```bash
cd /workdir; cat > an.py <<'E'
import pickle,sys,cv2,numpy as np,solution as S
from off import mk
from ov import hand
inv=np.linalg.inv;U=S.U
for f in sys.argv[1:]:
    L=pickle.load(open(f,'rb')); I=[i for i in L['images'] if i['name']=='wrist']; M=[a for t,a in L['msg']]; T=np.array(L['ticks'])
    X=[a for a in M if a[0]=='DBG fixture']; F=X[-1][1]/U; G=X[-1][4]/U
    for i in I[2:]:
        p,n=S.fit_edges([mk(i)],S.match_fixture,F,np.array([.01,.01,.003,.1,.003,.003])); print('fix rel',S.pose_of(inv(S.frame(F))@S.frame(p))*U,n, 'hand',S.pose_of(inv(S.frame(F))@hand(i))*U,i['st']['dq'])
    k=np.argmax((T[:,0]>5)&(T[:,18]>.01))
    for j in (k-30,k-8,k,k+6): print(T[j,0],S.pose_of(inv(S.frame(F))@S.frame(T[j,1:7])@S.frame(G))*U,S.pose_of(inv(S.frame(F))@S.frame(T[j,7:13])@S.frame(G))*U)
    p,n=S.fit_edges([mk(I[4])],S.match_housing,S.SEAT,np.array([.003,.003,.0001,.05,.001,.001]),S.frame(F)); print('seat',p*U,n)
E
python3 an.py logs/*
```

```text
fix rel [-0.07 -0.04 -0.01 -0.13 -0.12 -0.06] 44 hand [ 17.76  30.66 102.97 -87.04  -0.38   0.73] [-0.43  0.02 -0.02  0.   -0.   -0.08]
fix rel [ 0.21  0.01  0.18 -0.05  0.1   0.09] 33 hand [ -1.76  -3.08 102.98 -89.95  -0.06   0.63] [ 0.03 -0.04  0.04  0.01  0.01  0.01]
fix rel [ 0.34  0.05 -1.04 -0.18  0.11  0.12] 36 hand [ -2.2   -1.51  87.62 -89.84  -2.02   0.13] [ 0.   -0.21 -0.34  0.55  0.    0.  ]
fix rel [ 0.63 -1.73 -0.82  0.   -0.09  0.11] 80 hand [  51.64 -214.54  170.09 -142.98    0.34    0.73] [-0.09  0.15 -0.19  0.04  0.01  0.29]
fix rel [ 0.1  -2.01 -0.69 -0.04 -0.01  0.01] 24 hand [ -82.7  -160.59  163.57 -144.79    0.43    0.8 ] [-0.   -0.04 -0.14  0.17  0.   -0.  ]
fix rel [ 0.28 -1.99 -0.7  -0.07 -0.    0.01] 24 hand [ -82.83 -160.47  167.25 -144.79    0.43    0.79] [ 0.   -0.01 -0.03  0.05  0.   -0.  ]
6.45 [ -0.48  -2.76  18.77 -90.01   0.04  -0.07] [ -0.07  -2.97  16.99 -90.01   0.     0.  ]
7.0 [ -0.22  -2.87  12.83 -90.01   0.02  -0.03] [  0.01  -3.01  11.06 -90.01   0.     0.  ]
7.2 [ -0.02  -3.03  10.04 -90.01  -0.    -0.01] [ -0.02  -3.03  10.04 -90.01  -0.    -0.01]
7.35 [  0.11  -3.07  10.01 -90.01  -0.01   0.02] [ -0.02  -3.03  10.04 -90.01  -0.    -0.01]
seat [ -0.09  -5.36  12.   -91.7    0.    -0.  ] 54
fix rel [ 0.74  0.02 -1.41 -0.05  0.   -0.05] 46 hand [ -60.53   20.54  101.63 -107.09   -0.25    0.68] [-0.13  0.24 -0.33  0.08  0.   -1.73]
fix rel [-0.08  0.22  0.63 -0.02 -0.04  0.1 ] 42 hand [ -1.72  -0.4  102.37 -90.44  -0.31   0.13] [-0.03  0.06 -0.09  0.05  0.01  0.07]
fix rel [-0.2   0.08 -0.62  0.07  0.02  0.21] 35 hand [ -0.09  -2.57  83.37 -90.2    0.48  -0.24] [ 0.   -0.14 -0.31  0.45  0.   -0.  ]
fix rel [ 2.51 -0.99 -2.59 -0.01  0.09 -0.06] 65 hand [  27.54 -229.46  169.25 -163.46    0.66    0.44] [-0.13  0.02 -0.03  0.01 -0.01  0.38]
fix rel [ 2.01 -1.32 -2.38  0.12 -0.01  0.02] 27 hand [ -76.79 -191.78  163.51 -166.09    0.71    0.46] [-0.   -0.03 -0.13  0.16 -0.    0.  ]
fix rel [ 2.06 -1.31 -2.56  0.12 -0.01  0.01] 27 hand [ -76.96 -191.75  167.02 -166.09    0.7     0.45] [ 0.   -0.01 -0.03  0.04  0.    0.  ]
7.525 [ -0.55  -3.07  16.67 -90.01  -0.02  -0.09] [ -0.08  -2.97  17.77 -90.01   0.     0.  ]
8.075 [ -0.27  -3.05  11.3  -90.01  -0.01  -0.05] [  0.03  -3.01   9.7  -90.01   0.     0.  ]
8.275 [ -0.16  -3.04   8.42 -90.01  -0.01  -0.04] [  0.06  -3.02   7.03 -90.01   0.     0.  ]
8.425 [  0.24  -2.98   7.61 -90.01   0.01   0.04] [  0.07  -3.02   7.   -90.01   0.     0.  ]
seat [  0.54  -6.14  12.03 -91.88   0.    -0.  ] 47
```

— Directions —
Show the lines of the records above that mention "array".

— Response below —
    L=pickle.load(open(f,'rb')); I=[i for i in L['images'] if i['name']=='wrist']; M=[a for t,a in L['msg']]; T=np.array(L['ticks'])
        p,n=S.fit_edges([mk(i)],S.match_fixture,F,np.array([.01,.01,.003,.1,.003,.003])); print('fix rel',S.pose_of(inv(S.frame(F))@S.frame(p))*U,n, 'hand',S.pose_of(inv(S.frame(F))@hand(i))*U,i['st']['dq'])
    p,n=S.fit_edges([mk(I[4])],S.match_housing,S.SEAT,np.array([.003,.003,.0001,.05,.001,.001]),S.frame(F)); print('seat',p*U,n)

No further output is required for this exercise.